– Где он?
– Под кроватью, – шепнул кто-то.
Ярослав нагнулся. Но больше не успел ничего.
Вокруг его тела сомкнулся обруч рук сержанта Бокова. Тот выволок Ярослава из межкроватного прохода. Рядом, заломанный Логвиненко, скрипел зубами Игорь.
Шаркая шлепанцами, к ним подплыл сержант Шихин. Растянулась резиновая улыбка:
– Готовьтесь к «губе», котики.
Fructus temporum
1990 год. Фильм "Паспорт".
Комедия, снятая Георгием Данелия, рассказывает о приключениях грузинского таксиста, который вместо родного брата случайно оказался в Израиле…
24.
Утро и день следующего дня прошли словно в наваждении.

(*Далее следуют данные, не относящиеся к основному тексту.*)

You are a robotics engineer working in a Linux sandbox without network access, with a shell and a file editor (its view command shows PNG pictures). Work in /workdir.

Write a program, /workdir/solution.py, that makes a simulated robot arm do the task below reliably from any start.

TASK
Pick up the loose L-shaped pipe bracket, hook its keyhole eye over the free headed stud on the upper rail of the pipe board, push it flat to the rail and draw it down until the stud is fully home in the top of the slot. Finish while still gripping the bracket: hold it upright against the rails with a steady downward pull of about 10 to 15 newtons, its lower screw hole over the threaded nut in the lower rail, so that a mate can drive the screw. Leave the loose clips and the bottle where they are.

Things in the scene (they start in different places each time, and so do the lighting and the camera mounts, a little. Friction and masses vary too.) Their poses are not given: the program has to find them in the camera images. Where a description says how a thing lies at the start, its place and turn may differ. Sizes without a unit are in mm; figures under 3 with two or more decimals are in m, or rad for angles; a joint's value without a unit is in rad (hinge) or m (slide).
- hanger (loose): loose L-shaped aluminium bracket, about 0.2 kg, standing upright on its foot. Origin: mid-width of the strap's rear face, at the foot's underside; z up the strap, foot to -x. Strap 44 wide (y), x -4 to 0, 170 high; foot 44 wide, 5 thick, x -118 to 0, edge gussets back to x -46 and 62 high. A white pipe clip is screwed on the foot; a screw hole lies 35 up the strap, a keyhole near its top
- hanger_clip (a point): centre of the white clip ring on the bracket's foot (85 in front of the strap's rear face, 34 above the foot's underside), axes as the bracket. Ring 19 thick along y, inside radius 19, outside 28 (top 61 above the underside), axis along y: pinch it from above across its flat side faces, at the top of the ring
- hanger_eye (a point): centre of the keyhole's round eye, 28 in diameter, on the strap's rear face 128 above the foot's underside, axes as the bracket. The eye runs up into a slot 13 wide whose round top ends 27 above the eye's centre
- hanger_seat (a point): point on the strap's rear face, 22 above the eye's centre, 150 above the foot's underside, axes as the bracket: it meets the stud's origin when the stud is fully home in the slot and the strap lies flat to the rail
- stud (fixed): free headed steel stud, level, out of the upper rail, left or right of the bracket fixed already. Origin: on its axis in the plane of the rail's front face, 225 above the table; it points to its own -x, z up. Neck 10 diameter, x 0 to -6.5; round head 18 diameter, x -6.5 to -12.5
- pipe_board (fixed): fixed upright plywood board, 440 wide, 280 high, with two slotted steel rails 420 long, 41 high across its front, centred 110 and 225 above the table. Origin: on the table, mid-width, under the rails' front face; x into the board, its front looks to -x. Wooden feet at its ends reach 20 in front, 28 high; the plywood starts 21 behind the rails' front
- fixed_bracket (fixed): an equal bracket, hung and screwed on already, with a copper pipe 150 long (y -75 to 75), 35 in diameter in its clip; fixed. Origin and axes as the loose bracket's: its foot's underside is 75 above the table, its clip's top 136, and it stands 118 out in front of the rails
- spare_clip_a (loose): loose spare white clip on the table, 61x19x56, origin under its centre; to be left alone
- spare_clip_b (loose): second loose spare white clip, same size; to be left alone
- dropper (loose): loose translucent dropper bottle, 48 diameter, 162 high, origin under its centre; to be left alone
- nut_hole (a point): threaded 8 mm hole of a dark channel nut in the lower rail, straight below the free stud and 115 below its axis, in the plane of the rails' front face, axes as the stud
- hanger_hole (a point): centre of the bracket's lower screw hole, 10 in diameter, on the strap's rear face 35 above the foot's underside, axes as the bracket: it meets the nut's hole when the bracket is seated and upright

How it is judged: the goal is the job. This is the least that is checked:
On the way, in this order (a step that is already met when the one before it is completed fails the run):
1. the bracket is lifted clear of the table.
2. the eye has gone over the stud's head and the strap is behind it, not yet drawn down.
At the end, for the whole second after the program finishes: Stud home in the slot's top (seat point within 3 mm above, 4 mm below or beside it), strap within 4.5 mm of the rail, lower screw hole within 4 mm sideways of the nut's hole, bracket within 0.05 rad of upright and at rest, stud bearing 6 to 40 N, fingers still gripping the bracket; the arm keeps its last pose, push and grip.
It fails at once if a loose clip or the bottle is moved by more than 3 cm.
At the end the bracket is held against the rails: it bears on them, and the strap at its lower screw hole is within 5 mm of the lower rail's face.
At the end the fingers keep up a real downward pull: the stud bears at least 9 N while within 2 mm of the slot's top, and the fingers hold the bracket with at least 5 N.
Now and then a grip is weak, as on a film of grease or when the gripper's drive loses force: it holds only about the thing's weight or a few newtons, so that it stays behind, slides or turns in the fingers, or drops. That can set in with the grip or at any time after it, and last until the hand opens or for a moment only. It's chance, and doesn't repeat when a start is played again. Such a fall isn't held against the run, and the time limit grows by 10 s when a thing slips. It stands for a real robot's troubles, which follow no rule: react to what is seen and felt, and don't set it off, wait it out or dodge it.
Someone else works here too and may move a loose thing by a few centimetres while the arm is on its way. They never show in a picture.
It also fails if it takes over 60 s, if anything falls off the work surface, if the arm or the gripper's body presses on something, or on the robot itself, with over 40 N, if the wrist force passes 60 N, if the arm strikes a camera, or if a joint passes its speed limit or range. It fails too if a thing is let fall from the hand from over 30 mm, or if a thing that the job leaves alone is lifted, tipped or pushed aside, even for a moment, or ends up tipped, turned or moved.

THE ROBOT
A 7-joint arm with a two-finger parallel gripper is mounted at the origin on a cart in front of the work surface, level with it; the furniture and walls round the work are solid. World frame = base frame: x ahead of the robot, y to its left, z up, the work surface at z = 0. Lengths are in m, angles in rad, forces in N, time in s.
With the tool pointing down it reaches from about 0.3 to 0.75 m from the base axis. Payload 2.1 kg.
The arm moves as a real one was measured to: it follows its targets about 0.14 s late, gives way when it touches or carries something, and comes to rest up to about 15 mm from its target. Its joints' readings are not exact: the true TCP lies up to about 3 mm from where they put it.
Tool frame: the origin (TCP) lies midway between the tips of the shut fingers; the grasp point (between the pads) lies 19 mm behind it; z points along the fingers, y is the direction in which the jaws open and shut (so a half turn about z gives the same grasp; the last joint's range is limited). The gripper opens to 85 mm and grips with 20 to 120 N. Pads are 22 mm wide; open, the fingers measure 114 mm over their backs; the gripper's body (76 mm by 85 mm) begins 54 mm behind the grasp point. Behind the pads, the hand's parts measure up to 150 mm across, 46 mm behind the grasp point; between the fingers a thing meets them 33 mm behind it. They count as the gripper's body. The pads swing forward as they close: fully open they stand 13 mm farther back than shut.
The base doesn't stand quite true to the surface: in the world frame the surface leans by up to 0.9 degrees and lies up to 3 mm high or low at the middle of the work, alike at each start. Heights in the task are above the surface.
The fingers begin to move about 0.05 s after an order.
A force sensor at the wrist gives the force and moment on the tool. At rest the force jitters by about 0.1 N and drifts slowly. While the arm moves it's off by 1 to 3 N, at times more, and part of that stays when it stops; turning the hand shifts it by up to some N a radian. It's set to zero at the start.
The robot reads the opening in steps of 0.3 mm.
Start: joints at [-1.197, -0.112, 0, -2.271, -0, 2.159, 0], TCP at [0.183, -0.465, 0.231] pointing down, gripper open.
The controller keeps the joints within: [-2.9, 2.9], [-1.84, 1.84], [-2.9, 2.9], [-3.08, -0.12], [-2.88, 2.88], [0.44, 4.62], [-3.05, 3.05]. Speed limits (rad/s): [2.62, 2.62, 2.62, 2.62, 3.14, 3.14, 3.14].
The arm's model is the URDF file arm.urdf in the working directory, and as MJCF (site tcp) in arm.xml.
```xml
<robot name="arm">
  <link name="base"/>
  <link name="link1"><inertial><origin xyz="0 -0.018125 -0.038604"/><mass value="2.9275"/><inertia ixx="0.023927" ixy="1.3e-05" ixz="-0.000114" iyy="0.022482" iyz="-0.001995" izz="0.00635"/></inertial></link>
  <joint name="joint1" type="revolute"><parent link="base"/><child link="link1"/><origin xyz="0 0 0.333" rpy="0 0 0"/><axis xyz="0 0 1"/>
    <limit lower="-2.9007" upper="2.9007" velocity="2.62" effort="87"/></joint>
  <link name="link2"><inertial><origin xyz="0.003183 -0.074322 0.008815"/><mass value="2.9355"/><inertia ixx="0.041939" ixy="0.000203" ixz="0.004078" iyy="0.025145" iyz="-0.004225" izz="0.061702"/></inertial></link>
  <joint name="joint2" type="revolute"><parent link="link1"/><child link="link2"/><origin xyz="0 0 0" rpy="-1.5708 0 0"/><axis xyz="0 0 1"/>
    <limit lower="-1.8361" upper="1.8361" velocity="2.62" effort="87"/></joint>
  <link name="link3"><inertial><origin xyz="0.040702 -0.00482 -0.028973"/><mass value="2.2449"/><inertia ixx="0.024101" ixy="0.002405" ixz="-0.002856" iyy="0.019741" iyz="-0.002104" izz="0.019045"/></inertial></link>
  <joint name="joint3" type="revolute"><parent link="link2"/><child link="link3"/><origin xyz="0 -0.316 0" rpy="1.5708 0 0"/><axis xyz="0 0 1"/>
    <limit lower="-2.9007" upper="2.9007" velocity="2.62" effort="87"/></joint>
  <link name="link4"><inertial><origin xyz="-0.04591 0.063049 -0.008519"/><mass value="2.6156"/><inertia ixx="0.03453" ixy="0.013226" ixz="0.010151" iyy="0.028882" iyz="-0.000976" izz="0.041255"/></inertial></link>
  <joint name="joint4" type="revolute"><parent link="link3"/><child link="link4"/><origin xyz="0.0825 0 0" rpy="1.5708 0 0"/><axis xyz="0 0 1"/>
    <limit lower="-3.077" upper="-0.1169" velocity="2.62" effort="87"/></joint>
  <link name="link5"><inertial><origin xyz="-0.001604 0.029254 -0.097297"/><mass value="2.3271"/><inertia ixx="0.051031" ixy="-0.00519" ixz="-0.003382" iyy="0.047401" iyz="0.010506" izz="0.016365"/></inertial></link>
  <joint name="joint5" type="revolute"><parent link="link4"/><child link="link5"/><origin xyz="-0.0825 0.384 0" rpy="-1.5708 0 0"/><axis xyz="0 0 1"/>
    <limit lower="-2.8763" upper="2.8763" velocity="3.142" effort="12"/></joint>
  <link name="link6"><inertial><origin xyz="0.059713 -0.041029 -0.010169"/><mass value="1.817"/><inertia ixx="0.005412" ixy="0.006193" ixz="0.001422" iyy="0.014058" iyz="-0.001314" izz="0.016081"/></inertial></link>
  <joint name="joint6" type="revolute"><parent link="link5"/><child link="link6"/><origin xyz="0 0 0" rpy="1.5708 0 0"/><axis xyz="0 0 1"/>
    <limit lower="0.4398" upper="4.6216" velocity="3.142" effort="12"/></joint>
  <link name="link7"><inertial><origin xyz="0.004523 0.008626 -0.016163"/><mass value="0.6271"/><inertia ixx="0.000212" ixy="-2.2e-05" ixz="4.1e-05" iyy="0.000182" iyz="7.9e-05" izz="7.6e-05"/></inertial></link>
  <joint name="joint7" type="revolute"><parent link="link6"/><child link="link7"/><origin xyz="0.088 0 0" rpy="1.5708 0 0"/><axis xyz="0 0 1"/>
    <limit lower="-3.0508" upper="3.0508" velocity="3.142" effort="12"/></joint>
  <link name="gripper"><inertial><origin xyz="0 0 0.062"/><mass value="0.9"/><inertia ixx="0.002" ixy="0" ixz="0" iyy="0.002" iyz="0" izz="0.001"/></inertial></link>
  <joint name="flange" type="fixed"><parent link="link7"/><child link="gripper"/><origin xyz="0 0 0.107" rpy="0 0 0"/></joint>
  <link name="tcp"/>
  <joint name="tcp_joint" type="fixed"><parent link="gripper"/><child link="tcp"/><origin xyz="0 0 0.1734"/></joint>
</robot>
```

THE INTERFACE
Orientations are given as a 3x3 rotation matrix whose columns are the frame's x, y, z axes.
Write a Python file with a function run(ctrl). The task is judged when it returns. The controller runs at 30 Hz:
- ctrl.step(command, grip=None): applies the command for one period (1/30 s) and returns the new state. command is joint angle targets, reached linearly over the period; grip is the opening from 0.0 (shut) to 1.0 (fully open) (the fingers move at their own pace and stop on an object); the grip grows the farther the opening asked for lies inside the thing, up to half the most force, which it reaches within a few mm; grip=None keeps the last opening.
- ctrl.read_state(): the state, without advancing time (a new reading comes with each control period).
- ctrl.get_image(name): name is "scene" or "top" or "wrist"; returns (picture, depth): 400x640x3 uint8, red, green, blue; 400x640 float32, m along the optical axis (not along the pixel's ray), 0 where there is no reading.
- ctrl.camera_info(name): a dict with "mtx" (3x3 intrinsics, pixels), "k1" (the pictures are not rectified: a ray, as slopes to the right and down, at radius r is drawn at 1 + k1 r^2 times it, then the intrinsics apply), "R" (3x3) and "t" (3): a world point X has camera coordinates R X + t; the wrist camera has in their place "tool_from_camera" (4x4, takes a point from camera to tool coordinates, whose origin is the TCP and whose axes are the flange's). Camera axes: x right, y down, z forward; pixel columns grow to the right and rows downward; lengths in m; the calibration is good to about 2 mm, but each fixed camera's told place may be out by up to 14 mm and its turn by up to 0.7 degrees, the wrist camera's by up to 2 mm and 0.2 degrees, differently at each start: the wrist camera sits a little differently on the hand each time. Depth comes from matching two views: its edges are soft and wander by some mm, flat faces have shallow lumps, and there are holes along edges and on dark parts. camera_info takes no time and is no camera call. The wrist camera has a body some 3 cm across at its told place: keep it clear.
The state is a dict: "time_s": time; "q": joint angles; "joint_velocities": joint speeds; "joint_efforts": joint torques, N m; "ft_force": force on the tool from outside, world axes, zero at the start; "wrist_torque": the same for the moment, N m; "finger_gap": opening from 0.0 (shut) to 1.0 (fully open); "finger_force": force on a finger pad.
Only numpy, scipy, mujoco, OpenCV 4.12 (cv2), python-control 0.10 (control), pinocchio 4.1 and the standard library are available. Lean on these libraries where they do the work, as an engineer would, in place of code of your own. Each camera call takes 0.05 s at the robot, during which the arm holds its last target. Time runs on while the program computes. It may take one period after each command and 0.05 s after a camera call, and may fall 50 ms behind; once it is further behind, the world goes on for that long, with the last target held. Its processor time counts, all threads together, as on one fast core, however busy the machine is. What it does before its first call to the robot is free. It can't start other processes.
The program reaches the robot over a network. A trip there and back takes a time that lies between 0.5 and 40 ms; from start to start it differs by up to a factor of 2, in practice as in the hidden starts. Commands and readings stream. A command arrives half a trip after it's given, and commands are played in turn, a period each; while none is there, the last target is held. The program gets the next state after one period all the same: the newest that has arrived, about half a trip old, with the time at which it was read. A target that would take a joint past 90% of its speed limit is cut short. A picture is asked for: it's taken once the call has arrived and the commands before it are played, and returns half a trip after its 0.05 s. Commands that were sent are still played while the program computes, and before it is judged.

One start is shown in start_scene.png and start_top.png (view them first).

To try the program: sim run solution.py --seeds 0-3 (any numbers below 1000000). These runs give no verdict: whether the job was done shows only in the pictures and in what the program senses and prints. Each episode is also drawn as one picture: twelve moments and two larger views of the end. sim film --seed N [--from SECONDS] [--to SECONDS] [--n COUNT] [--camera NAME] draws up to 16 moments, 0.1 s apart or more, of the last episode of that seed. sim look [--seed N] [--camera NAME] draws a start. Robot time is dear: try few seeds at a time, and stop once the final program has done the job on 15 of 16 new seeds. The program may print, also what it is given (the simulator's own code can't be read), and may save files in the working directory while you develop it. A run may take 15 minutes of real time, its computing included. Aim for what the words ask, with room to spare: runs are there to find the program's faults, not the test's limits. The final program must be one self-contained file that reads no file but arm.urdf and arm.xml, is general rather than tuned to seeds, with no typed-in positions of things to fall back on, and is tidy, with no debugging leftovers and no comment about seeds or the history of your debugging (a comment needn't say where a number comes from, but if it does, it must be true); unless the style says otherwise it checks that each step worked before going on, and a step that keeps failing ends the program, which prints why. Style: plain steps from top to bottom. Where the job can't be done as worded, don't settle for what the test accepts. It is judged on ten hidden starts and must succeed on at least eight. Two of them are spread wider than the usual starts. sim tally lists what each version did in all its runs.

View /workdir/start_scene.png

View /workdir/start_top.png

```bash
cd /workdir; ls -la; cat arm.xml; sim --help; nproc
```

Ярослав не чувствовал ничего. Да с ним ничего и не происходило. Вся рота ушла на занятия, а они с Игорем остались. Готовились к гауптвахте. Сержанты наперебой обещали, что их там ждет «вешалка». По их обрывочным намекам выходило, что «губа» – это такая смесь карцера и пыточной. Битье и издевательства вперемежку со скудной пищей и беспокойным сном.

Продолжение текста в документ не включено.